The sale two weeks ago of Ming and Ching chairs and tables at Christie's in New York that totalled $11.2 million did more than set records. It signalled the coming of age in the marketplace for Chinese furniture, which had long been overlooked by collectors.

"Chinese furniture is no longer the orphan of the art world," says Theow-Huang Tow, head of the department of Chinese art at Christie's.

While the market in Chinese art had expanded steadily since the early 1970s, the strong international interest in this furniture is unprecedented.

For the most part, collectors of Chinese art had begun by buying small, readily available items like vases, boxes and paintings before moving on to bulkier, more substantial acquisitions like furniture.

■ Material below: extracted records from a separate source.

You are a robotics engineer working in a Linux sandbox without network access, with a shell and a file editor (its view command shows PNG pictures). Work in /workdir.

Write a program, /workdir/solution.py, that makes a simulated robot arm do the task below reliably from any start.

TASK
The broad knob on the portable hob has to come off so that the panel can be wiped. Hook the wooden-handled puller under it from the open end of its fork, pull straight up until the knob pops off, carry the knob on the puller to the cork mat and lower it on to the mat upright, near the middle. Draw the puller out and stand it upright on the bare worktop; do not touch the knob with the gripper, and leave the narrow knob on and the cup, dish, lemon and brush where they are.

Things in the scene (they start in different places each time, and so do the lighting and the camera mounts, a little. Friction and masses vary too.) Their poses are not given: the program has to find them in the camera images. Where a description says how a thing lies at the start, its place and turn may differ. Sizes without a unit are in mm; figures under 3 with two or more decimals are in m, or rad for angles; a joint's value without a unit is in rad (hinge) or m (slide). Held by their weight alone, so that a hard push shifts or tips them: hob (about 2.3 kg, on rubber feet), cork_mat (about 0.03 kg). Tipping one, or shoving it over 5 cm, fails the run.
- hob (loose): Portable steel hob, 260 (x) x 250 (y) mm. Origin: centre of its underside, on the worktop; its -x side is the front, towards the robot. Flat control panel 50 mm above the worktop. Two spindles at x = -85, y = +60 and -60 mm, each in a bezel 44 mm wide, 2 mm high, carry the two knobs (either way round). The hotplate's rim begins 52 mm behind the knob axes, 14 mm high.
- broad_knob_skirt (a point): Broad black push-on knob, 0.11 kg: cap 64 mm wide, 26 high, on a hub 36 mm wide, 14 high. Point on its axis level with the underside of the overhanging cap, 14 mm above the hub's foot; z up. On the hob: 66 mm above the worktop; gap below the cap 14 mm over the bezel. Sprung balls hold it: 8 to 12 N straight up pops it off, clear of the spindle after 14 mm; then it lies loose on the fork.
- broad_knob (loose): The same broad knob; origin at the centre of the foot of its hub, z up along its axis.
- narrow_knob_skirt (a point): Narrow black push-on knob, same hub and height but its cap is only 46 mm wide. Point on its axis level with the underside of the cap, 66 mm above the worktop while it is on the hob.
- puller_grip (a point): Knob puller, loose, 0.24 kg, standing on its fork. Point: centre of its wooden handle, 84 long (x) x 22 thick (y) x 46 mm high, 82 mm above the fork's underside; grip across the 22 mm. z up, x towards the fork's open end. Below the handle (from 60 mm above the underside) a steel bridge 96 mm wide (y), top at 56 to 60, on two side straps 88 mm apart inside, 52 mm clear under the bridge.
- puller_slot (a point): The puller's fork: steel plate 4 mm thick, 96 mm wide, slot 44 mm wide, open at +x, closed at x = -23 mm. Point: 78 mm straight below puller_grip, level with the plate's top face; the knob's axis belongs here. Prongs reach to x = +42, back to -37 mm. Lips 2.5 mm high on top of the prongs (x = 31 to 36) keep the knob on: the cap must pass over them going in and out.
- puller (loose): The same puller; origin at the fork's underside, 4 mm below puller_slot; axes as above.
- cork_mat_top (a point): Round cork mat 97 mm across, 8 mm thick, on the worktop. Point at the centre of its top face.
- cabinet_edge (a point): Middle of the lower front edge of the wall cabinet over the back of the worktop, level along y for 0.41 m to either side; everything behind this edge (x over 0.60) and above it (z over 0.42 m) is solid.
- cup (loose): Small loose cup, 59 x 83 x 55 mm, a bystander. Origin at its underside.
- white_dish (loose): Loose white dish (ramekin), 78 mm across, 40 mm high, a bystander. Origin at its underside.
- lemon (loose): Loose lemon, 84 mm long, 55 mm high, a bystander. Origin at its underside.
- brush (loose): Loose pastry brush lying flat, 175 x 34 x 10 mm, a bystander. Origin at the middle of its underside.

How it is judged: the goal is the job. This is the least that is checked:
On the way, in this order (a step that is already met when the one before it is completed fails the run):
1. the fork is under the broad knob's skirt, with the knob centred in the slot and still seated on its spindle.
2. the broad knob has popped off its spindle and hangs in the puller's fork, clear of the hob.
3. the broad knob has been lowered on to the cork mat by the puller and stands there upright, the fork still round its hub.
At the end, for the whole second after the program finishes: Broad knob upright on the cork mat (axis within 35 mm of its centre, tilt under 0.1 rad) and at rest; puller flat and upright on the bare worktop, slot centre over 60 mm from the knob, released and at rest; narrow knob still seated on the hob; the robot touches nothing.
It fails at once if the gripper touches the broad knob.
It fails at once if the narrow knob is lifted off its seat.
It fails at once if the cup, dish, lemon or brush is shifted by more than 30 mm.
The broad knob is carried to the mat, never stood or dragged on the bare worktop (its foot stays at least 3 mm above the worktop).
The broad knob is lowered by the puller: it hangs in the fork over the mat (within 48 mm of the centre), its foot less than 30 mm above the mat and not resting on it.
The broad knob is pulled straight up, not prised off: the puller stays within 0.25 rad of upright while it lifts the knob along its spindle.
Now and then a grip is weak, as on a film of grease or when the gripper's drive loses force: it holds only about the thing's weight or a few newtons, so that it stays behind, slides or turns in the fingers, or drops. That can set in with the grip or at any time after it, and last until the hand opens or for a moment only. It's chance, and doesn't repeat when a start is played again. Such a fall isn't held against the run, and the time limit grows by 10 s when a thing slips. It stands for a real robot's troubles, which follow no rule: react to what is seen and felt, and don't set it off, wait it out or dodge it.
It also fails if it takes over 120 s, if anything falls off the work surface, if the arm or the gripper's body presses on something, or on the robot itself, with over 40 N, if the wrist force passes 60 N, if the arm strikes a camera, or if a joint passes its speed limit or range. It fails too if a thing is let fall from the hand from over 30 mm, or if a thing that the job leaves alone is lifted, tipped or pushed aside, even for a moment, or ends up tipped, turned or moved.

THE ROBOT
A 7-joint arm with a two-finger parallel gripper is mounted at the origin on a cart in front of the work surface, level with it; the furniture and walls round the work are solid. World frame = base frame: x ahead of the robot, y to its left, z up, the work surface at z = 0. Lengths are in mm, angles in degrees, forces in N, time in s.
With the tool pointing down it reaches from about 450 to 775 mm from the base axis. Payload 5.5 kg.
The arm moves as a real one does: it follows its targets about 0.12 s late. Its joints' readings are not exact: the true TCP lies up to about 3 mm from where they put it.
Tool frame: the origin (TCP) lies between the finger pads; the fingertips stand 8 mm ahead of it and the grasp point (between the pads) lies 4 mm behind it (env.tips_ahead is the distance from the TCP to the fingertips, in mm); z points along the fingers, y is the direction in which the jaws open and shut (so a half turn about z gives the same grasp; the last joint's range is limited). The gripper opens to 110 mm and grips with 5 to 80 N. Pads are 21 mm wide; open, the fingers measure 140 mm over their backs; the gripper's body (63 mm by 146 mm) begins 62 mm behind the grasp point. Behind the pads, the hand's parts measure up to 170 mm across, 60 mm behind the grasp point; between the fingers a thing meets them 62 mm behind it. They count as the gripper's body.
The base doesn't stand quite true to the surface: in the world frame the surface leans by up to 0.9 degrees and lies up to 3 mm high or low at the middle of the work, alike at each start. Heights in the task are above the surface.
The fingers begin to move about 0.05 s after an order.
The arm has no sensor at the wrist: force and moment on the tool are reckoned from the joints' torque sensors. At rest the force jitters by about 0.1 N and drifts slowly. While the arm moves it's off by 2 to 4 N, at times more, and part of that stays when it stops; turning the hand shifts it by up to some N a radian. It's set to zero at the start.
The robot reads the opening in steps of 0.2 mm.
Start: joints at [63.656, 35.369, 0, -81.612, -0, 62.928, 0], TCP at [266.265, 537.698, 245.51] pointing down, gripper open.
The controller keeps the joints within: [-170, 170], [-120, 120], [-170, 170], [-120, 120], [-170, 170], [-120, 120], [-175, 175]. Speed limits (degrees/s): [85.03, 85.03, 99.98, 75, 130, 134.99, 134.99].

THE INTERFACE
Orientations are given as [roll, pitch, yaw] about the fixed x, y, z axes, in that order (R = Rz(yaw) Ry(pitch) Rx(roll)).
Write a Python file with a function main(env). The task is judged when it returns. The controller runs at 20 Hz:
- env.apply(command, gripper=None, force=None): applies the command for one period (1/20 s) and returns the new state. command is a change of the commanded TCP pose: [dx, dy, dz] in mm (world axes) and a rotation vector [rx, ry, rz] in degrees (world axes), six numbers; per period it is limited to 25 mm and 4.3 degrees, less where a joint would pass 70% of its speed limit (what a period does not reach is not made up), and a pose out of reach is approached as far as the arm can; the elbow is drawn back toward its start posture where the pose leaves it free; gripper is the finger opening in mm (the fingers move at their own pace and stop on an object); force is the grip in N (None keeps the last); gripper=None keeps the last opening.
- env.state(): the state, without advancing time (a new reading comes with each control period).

As the market grew, bolstered by several scholarly books and exhibitions, big-name collectors and museums quietly began competing for the choicest pieces. They paid under $100,000 for pieces until 1990, when prices began to escalate.

Christie's sale on Sept. 19 was the first auction of a comprehensive collection of Chinese furniture in the West and was the highlight of a week of Asian art sales in New York.

The 107 chairs, tables, cabinets and screens sold at Christie's were from the Ming (1368-1644) and Ching (1644-1912) dynasties, the periods that inspired much that is distinctive and graceful in Western furniture: cabriole legs, claw-and-ball feet, tapered silhouettes and back splats on chairs.

The collection was assembled in the 1980s by the Fellowship of Friends, a philosophical and religious organization based in Apollo, Calif. It was sold in 1995 to Johnny Chen, a Taiwanese businessman, who sent it to Christie's.

The sale attracted buyers from around the world. Most were Americans, although Asians and Europeans were broadly represented.

"There's never been this concentration of high quality material in a Chinese furniture collection that also had an aura surrounding it," says Maxwell Hearn, curator of Asian art at the Metropolitan Museum of Art, in explaining the heightened interest in the sale. "Asian art has been undervalued, but that's changing now, as Asians become interested in owning their own heritage."

The bidding was driven by several prominent museums but mostly by private collectors. Michael Ovitz, president of the Walt Disney Co., bought a pair of tall, angular cabinets carved with figures of lions and dragons for a record $607,500. He bought through Nicholas Grindley, a London dealer, with whom he sat during the bidding.

Grindley was the most active buyer that day, spending a total of $1.6 million. He also acquired for Ovitz five horseshoe-back chairs.

The Metropolitan paid $173,000 for a generously proportioned 300-year-old painting table. That table, along with a more elaborate one carved with dragons and scrolls that the museum bought that week at Sotheby's for $310,500, will go on view in May, when the museum's Chinese decorative arts galleries open.

The Minneapolis Institute of Art paid $1.1 million, a record for Chinese furniture, for the rarest object at Christie's, a screen with a marble plaque striated with an image resembling mountains.

Robert Jacobson, the museum's curatorial chairman, says the screen would be a centerpiece of its new Chinese furniture galleries, part of a wing that will open in 1998.

Jacobson, who spent a total of $1.5 million at Christie's for eight pieces of furniture, also bought a horseshoe-back chair for $453,500 at Sotheby's.

Coincidentally, an exhibition of Ming and Ching furniture, "Beyond the Screen: Chinese Furniture of the 16th and 17th Centuries," is currently on view at Boston's Museum of Fine Arts.